Thursday, January 26, 2017

I Am a Free and Accepted Mason

The quote often presented to allegedly prove that Russell was a member of the Free Masons Society, has to be taken out of context. The quote is from his sermon entitled "The Temple of God", delivered in California in 1913. This entire sermon is online at:

Yes, Russell said: "I am a free and accepted Mason." Was he saying that he was a member of the Free Masons Society? Absolutely not! The context shows that he was referring to "Bible masonry", not the human organization that goes by the name of 'Free Masons". He was using Free Masonry terminology to illustrate the Biblical building being done by God through His church. -- See: Luke 6:47,48; Romans 14:19; 1 Corinthians 3:9,10,12; 14:12,26; 2 Corinthians 6:16; Ephesians 4:7-16; 1 Thessalonians 5:11; Revelation 3:12.

In that same sermon, Russell, in referring to the human organization called "Masons," said, "I have never been a Mason."

According to one site, Russell's sermon contains "Russell’s duplicitous confession that he is part of the cult of Masonry." It is further claimed that "Masons always use duplicitous contradictory verbiage to conceal and reveal publicly their allegiance, by never being clear about what they really believe and adhere to in contradictory statements." This unsubstantiated claim presented as though fact is then regarded as the reason Russell later stated, "I have never been a Mason." It is claimed that Russell drew parallels between Masonry and the Bible with the hopes of "drawing more men into asking how to become a Mason." This ignores that in this sermon, as well as elsewhere, Russell discouraged Christian participation in any of men's secret societies.

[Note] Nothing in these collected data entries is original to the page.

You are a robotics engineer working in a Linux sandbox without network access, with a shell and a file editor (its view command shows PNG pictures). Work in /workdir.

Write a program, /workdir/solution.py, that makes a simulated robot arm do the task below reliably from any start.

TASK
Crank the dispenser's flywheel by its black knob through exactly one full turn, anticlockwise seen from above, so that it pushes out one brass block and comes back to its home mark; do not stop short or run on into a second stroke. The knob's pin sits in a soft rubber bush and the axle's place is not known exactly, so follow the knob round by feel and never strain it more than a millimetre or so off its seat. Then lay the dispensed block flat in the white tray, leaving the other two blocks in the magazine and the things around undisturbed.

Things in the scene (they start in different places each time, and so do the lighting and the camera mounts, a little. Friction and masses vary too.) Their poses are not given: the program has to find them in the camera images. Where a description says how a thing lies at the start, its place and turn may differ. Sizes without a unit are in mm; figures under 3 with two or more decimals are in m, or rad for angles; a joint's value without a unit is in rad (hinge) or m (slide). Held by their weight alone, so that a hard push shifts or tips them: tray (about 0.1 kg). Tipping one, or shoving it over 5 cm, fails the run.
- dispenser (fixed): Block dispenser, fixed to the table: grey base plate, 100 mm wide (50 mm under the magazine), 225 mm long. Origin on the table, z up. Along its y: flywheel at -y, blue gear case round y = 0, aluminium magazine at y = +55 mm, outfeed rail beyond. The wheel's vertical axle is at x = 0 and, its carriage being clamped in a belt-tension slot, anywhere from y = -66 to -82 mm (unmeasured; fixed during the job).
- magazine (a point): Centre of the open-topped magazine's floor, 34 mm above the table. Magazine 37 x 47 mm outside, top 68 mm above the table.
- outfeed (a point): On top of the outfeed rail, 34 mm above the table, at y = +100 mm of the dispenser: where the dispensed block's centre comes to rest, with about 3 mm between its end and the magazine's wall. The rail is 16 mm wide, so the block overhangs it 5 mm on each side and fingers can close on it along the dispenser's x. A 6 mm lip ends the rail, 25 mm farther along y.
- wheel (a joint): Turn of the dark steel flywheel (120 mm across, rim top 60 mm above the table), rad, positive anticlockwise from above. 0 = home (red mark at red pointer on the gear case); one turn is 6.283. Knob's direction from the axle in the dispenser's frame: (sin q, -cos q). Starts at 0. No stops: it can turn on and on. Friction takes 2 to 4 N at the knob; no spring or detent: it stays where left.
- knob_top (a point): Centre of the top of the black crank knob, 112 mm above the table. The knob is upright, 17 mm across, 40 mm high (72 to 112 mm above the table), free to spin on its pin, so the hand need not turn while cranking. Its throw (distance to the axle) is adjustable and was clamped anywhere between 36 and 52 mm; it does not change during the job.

I will add that Russell apparently confused the Freemasons and the Knights Templar as being one and the same; as a result his writings seem to reflect his assumed notion that all members of the Freemasons organization profess to be Christian. At any rate, since the Knights Templar do believe in the basics of "orthodox" Christianity, in refuting the false teachings of the so-called orthodox human leaders, Russell did, in effect, refute also the teachings of the Knight Templar. The author appears to connect Russell with the teachings of the Jehovah's Witnesses regarding salvation, although, in reality, Russell was never a member of the JW organization, and what Russell taught about salvation was almost the very opposite of what the JW organization teaches.